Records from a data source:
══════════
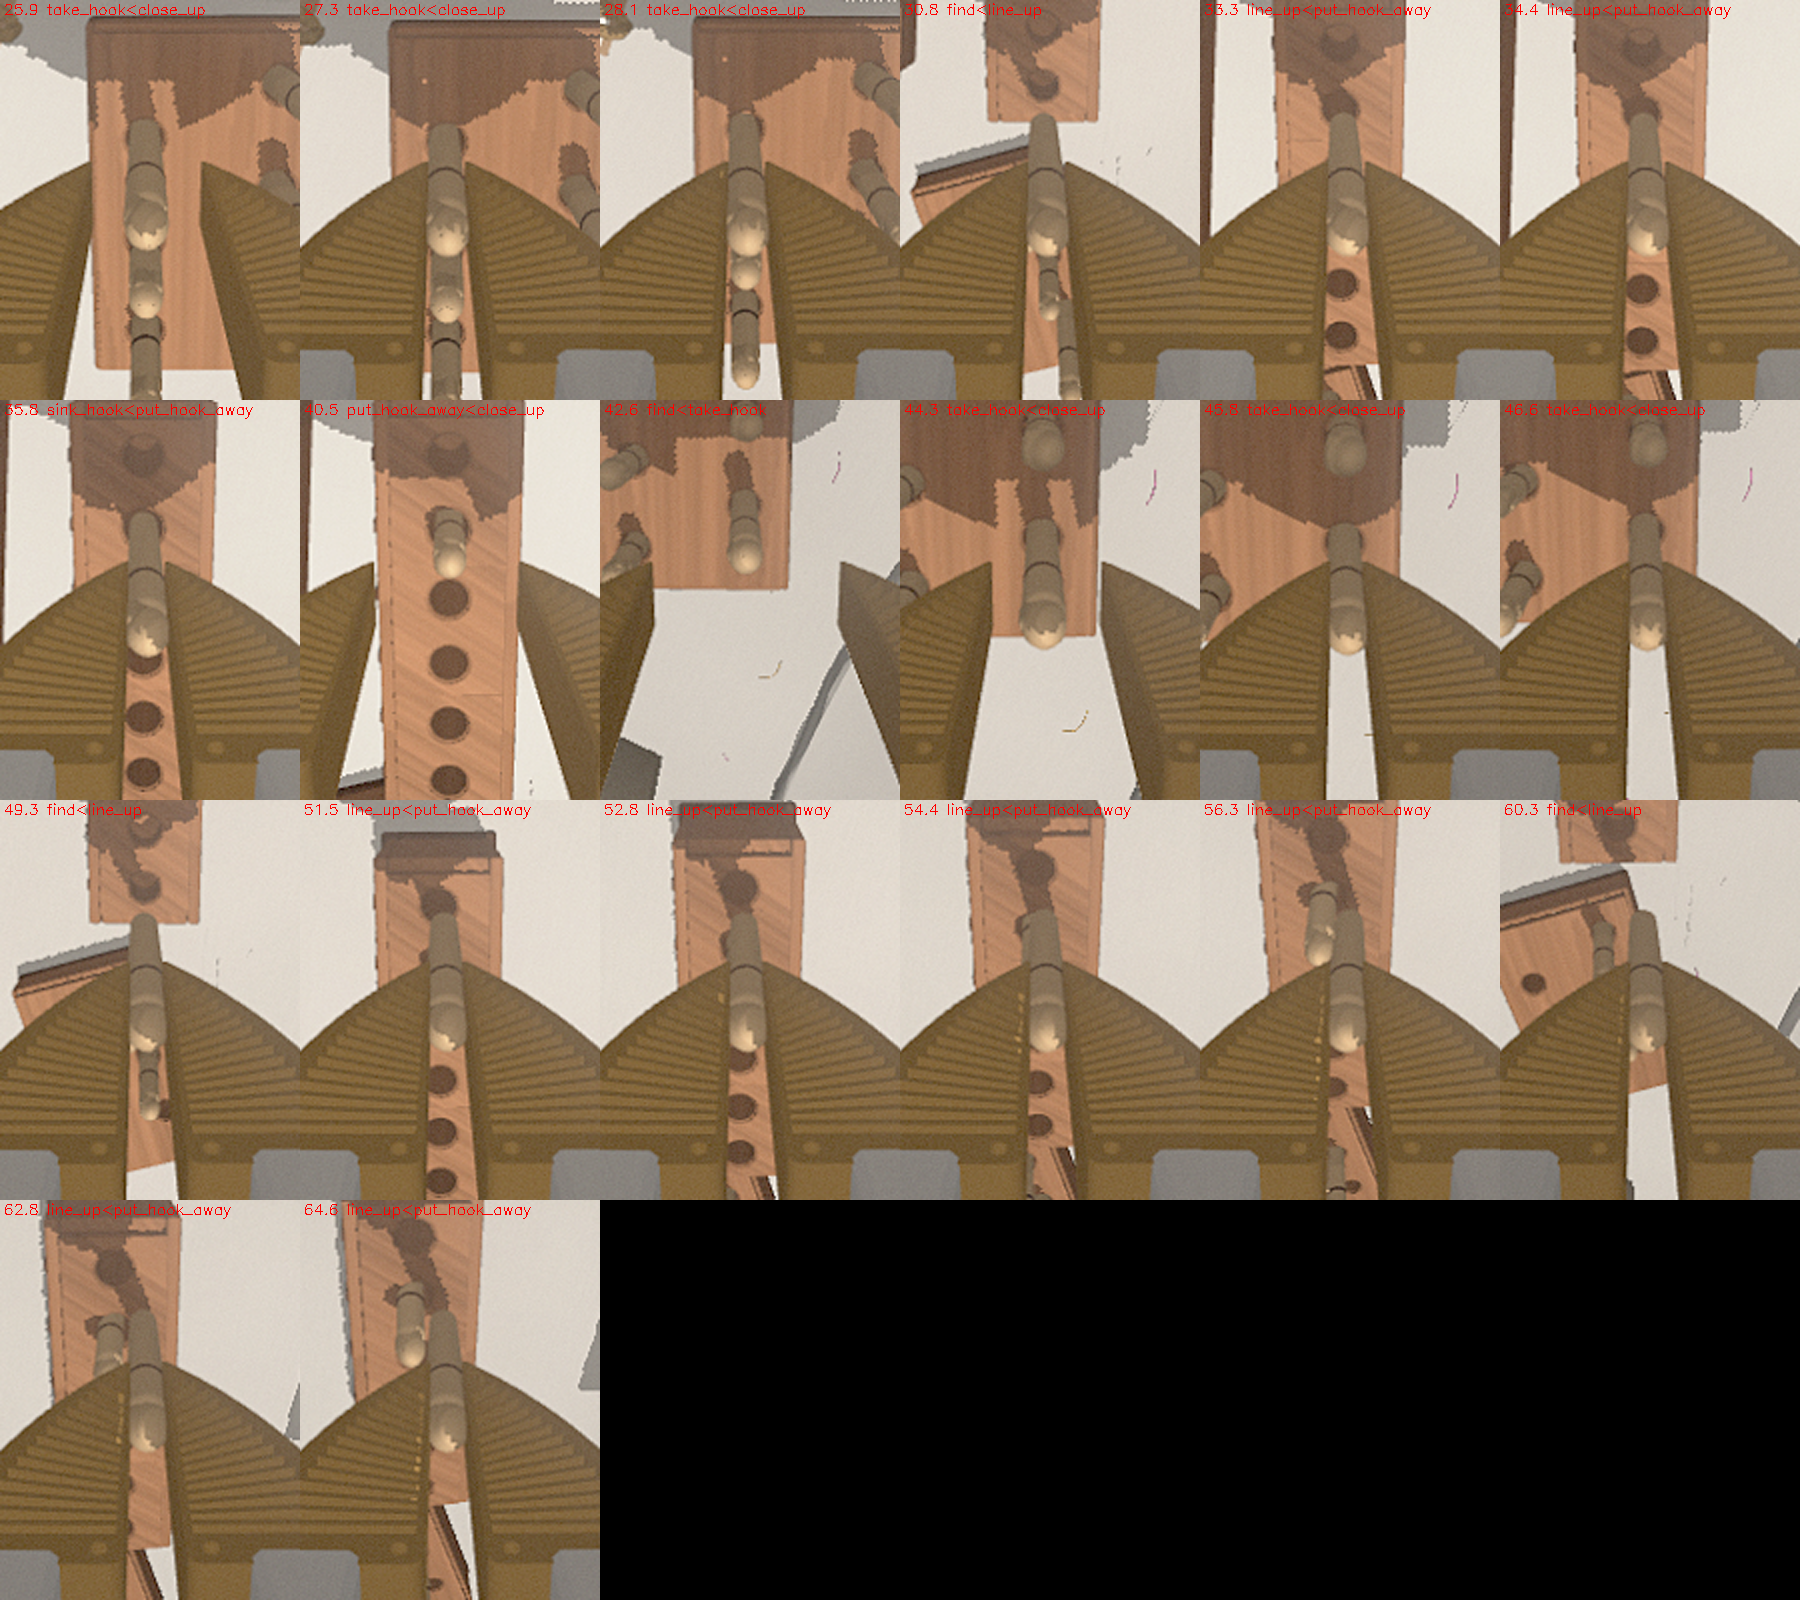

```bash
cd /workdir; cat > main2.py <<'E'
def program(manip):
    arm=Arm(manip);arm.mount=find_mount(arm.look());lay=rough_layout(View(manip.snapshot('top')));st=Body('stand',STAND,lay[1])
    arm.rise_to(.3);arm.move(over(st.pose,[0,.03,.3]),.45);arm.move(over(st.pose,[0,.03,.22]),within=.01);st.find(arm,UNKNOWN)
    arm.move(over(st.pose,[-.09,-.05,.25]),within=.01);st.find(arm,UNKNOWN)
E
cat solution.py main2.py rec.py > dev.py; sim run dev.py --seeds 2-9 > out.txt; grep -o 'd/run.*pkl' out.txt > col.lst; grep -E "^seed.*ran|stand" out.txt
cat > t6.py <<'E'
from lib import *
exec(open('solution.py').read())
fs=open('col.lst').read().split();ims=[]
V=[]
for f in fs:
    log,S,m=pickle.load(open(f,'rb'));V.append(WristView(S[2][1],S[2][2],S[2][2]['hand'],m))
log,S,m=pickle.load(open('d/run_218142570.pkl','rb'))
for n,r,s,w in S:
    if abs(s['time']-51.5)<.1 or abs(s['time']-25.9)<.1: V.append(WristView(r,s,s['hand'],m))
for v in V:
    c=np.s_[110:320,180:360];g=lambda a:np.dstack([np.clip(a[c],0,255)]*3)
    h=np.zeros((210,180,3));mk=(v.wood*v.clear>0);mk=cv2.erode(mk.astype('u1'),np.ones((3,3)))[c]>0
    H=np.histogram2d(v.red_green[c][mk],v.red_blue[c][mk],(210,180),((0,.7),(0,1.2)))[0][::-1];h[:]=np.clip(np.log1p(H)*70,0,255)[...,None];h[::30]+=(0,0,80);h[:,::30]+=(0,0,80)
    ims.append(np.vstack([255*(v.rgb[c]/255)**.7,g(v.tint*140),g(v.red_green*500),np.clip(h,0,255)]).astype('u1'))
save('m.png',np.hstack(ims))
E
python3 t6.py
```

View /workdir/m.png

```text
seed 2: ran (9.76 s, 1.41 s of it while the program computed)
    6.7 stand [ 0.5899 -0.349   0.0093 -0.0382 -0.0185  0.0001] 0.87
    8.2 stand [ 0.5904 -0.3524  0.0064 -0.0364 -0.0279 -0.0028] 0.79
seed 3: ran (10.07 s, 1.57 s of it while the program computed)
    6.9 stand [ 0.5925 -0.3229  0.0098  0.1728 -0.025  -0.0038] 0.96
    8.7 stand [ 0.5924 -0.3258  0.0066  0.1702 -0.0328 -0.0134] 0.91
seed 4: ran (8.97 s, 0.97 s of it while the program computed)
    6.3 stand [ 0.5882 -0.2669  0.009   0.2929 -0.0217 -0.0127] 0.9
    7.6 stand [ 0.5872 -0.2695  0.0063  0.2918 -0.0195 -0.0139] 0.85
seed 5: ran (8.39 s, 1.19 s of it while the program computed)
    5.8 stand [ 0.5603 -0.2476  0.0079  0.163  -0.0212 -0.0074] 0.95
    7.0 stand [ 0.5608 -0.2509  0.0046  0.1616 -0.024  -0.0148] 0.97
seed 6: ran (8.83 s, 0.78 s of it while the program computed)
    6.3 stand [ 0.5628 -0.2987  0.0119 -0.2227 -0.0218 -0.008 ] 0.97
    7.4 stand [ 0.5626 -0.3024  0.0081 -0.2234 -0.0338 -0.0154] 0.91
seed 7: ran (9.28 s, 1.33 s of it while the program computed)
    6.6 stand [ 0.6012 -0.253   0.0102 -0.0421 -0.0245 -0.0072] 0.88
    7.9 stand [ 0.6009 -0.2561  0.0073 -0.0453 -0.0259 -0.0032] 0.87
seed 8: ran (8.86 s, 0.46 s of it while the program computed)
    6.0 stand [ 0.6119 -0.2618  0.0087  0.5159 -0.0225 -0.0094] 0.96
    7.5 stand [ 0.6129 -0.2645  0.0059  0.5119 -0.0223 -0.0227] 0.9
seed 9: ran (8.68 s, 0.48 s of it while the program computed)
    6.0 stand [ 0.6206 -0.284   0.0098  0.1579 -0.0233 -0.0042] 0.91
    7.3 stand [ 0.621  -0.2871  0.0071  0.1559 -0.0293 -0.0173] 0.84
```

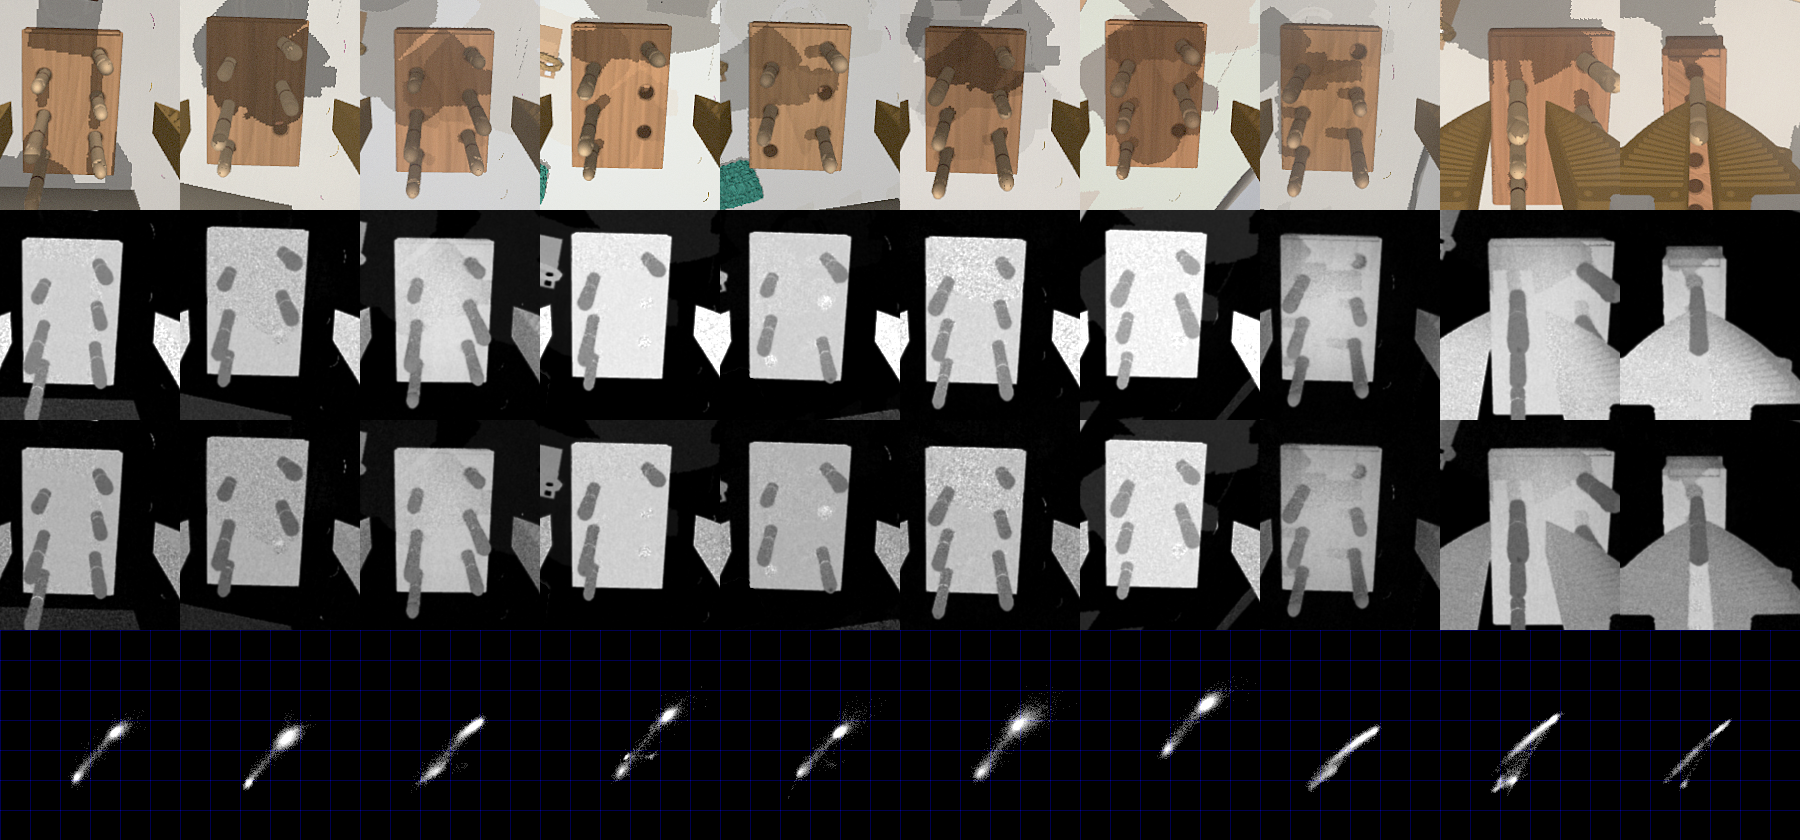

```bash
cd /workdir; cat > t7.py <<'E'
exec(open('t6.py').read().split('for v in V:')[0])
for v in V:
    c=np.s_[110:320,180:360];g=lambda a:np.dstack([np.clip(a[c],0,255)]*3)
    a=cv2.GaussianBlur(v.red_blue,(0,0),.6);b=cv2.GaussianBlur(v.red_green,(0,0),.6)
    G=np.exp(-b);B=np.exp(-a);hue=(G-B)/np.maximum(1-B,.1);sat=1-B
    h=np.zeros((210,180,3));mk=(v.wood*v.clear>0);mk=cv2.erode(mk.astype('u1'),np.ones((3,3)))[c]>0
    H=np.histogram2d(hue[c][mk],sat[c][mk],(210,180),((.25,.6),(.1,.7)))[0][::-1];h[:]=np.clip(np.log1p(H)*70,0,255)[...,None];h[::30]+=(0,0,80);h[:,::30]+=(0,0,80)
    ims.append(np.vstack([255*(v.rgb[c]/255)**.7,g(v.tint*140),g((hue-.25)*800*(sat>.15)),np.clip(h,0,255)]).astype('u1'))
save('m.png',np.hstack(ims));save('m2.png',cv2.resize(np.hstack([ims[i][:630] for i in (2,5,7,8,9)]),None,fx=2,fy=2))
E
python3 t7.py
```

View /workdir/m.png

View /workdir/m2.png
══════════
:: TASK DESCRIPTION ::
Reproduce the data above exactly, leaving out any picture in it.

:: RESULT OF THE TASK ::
```bash
cd /workdir; cat > main2.py <<'E'
def program(manip):
    arm=Arm(manip);arm.mount=find_mount(arm.look());lay=rough_layout(View(manip.snapshot('top')));st=Body('stand',STAND,lay[1])
    arm.rise_to(.3);arm.move(over(st.pose,[0,.03,.3]),.45);arm.move(over(st.pose,[0,.03,.22]),within=.01);st.find(arm,UNKNOWN)
    arm.move(over(st.pose,[-.09,-.05,.25]),within=.01);st.find(arm,UNKNOWN)
E
cat solution.py main2.py rec.py > dev.py; sim run dev.py --seeds 2-9 > out.txt; grep -o 'd/run.*pkl' out.txt > col.lst; grep -E "^seed.*ran|stand" out.txt
cat > t6.py <<'E'
from lib import *
exec(open('solution.py').read())
fs=open('col.lst').read().split();ims=[]
V=[]
for f in fs:
    log,S,m=pickle.load(open(f,'rb'));V.append(WristView(S[2][1],S[2][2],S[2][2]['hand'],m))
log,S,m=pickle.load(open('d/run_218142570.pkl','rb'))
for n,r,s,w in S:
    if abs(s['time']-51.5)<.1 or abs(s['time']-25.9)<.1: V.append(WristView(r,s,s['hand'],m))
for v in V:
    c=np.s_[110:320,180:360];g=lambda a:np.dstack([np.clip(a[c],0,255)]*3)
    h=np.zeros((210,180,3));mk=(v.wood*v.clear>0);mk=cv2.erode(mk.astype('u1'),np.ones((3,3)))[c]>0
    H=np.histogram2d(v.red_green[c][mk],v.red_blue[c][mk],(210,180),((0,.7),(0,1.2)))[0][::-1];h[:]=np.clip(np.log1p(H)*70,0,255)[...,None];h[::30]+=(0,0,80);h[:,::30]+=(0,0,80)
    ims.append(np.vstack([255*(v.rgb[c]/255)**.7,g(v.tint*140),g(v.red_green*500),np.clip(h,0,255)]).astype('u1'))
save('m.png',np.hstack(ims))
E
python3 t6.py
```

View /workdir/m.png

```text
seed 2: ran (9.76 s, 1.41 s of it while the program computed)
    6.7 stand [ 0.5899 -0.349   0.0093 -0.0382 -0.0185  0.0001] 0.87
    8.2 stand [ 0.5904 -0.3524  0.0064 -0.0364 -0.0279 -0.0028] 0.79
seed 3: ran (10.07 s, 1.57 s of it while the program computed)
    6.9 stand [ 0.5925 -0.3229  0.0098  0.1728 -0.025  -0.0038] 0.96
    8.7 stand [ 0.5924 -0.3258  0.0066  0.1702 -0.0328 -0.0134] 0.91
seed 4: ran (8.97 s, 0.97 s of it while the program computed)
    6.3 stand [ 0.5882 -0.2669  0.009   0.2929 -0.0217 -0.0127] 0.9
    7.6 stand [ 0.5872 -0.2695  0.0063  0.2918 -0.0195 -0.0139] 0.85
seed 5: ran (8.39 s, 1.19 s of it while the program computed)
    5.8 stand [ 0.5603 -0.2476  0.0079  0.163  -0.0212 -0.0074] 0.95
    7.0 stand [ 0.5608 -0.2509  0.0046  0.1616 -0.024  -0.0148] 0.97
seed 6: ran (8.83 s, 0.78 s of it while the program computed)
    6.3 stand [ 0.5628 -0.2987  0.0119 -0.2227 -0.0218 -0.008 ] 0.97
    7.4 stand [ 0.5626 -0.3024  0.0081 -0.2234 -0.0338 -0.0154] 0.91
seed 7: ran (9.28 s, 1.33 s of it while the program computed)
    6.6 stand [ 0.6012 -0.253   0.0102 -0.0421 -0.0245 -0.0072] 0.88
    7.9 stand [ 0.6009 -0.2561  0.0073 -0.0453 -0.0259 -0.0032] 0.87
seed 8: ran (8.86 s, 0.46 s of it while the program computed)
    6.0 stand [ 0.6119 -0.2618  0.0087  0.5159 -0.0225 -0.0094] 0.96
    7.5 stand [ 0.6129 -0.2645  0.0059  0.5119 -0.0223 -0.0227] 0.9
seed 9: ran (8.68 s, 0.48 s of it while the program computed)
    6.0 stand [ 0.6206 -0.284   0.0098  0.1579 -0.0233 -0.0042] 0.91
    7.3 stand [ 0.621  -0.2871  0.0071  0.1559 -0.0293 -0.0173] 0.84
```


```bash
cd /workdir; cat > t7.py <<'E'
exec(open('t6.py').read().split('for v in V:')[0])
for v in V:
    c=np.s_[110:320,180:360];g=lambda a:np.dstack([np.clip(a[c],0,255)]*3)
    a=cv2.GaussianBlur(v.red_blue,(0,0),.6);b=cv2.GaussianBlur(v.red_green,(0,0),.6)
    G=np.exp(-b);B=np.exp(-a);hue=(G-B)/np.maximum(1-B,.1);sat=1-B
    h=np.zeros((210,180,3));mk=(v.wood*v.clear>0);mk=cv2.erode(mk.astype('u1'),np.ones((3,3)))[c]>0
    H=np.histogram2d(hue[c][mk],sat[c][mk],(210,180),((.25,.6),(.1,.7)))[0][::-1];h[:]=np.clip(np.log1p(H)*70,0,255)[...,None];h[::30]+=(0,0,80);h[:,::30]+=(0,0,80)
    ims.append(np.vstack([255*(v.rgb[c]/255)**.7,g(v.tint*140),g((hue-.25)*800*(sat>.15)),np.clip(h,0,255)]).astype('u1'))
save('m.png',np.hstack(ims));save('m2.png',cv2.resize(np.hstack([ims[i][:630] for i in (2,5,7,8,9)]),None,fx=2,fy=2))
E
python3 t7.py
```

View /workdir/m.png

View /workdir/m2.png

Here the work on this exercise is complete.